His record label, Tone Casualties, founded in 1994, released several industrial, noise, ambient and experimental music releases, including discs by Holger Czukay, Drew Neumann, Paul Schütze, Kuroi Mori, Borut Kržišnik, András Wahorn, Controlled Bleeding, and his own works (sometimes under the anagrammatical pseudonym "Opus Crobag").
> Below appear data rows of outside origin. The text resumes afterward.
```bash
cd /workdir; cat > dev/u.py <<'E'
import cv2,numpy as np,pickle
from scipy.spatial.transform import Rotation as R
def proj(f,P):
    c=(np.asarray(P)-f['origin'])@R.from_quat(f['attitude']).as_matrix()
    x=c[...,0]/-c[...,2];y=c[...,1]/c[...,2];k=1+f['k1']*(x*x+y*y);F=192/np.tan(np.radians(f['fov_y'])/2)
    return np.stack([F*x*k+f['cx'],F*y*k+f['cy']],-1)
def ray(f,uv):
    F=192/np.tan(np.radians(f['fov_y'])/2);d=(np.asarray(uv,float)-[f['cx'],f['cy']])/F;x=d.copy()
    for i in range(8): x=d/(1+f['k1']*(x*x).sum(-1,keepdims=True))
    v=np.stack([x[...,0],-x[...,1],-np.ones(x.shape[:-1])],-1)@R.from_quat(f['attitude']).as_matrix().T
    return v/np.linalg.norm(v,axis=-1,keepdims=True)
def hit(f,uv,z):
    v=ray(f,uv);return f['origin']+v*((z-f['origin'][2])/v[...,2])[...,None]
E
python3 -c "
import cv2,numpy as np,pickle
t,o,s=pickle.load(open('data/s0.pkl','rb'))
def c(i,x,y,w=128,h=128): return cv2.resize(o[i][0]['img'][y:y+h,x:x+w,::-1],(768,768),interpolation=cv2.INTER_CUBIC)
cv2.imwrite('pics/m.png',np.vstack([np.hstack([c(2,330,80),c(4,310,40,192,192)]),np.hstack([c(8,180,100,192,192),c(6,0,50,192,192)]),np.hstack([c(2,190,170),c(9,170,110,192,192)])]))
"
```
He also directed three live-action films outside of Klasky Csupo: Bridge to Terabithia (2007) for Walt Disney Pictures and Walden Media, The Secret of Moonacre (2008) for Warner Bros. and Lionsgate, and the musical comedy Pappa Pia (2017) for Zene Nelkul KFT, Hungary.

==Filmography==
===Film===
Producer
- The Rugrats Movie (1998)
- Rugrats in Paris: The Movie (2000)
- The Wild Thornberrys Movie (2002)
- Rugrats Go Wild (2003)
- Immigrants (2008)

Director
- Bridge to Terabithia (2007)
- Immigrants (2008)
- The Secret of Moonacre (2008)
- Pappa Pia (2017)

===Television===

| Year | Title | Creator | Executive Producer |
| 1991–2004 | Rugrats | Yes | Yes |
| 1994–1997 | Duckman | Developer | Yes |
| Aaahh!!! Real Monsters | Yes | Yes |
| 1995 | Santo Bugito | No | Yes |
| 1998–2004 | The Wild Thornberrys | Yes | Yes |
| 1998 | Stressed Eric | No | Yes |
| 1999–2004 | Rocket Power | Yes | Yes |
| 2000–2006 | As Told by Ginger | No | Yes |
| 2003–2008 | All Grown Up! | No | Yes |
| 2021–2026 | Rugrats | Yes | Yes |

==Discography==
- 1993 Allegro Absurdito (by Accidental Orchestra, Tone Casualties)
- 1994 Zombient Music (Tone Casualties)
- 1996 The Deconstructed Sounds of Karen Han – Industrium Post Mortem: China (Tone Casualties)
- 1996 The Lighter Side of Dark: A Compilation of Tone Casualties Releases (Tone Casualties)
- 1997 Colon (by Accidental Orchestra, Tone Casualties)
- 2001 Liquid Fire (Tone Casualties)
- 2002 Kalmopyrin (Tone Casualties)
- 2005 Wrong Planet (as Gábor Csupó's Field Trip, Tone Casualties)
- 2007 Pillowtron (Tone Casualties)
- 2009 Stolen Songs from Mars (Tone Casualties)
- 2010 Terrain (as Gábor Csupó's Fieldtrip, Tone Casualties)
- 2010 Ghosts of Cairo (as Gábor Csupó's FieldTRIP, Tone Casualties)
- 2013 Pretty Damn Pretty (Tone Casualties)
- 2013 Beyond (Tone Casualties)
- 2014 Why Cry When You Can Fly (as Gábor Csupó's Fieldtrip, Tone Casualties)
- 2015 Flamboyant Eruptions (Tone Casualties)
- 2017 Splendid (Grand allure Entertainment)
- 2018 Necesito Tu Amor (Grand Allure Entertainment)
- 2018 Holly Molly (Grand Allure Entertainment)
- 2018 Kingdom of Disturb-Nostalghia Remix (Grand Allure Entertainment)

==Personal life==
Csupó has six children (two with his first wife, Arlene Klasky).

Csupó is a big fan of American musician, composer, and bandleader Frank Zappa, and credits Zappa with helping him learn the English language. His collection of Zappa albums were the only items he took with him when he emigrated from his native Hungary in the 1970s (at the time a one-party communist state under the Soviet sphere of influence). When he worked on The Simpsons, he and Matt Groening, a fellow Zappa fanatic, tried unsuccessfully to persuade the series' producers to use Zappa's music on the show. Nonetheless, he secured the rights to Zappa's music for Duckman, and its first season contained songs from throughout Zappa's career, including "Peaches en Regalia" from Hot Rats (1969), and "Take Your Clothes Off When You Dance" from We're Only in It for the Money (1968). Later, Csupó was enlisted to create the cover art for the career-spanning Zappa rarities collection The Lost Episodes, released on CD in 1996.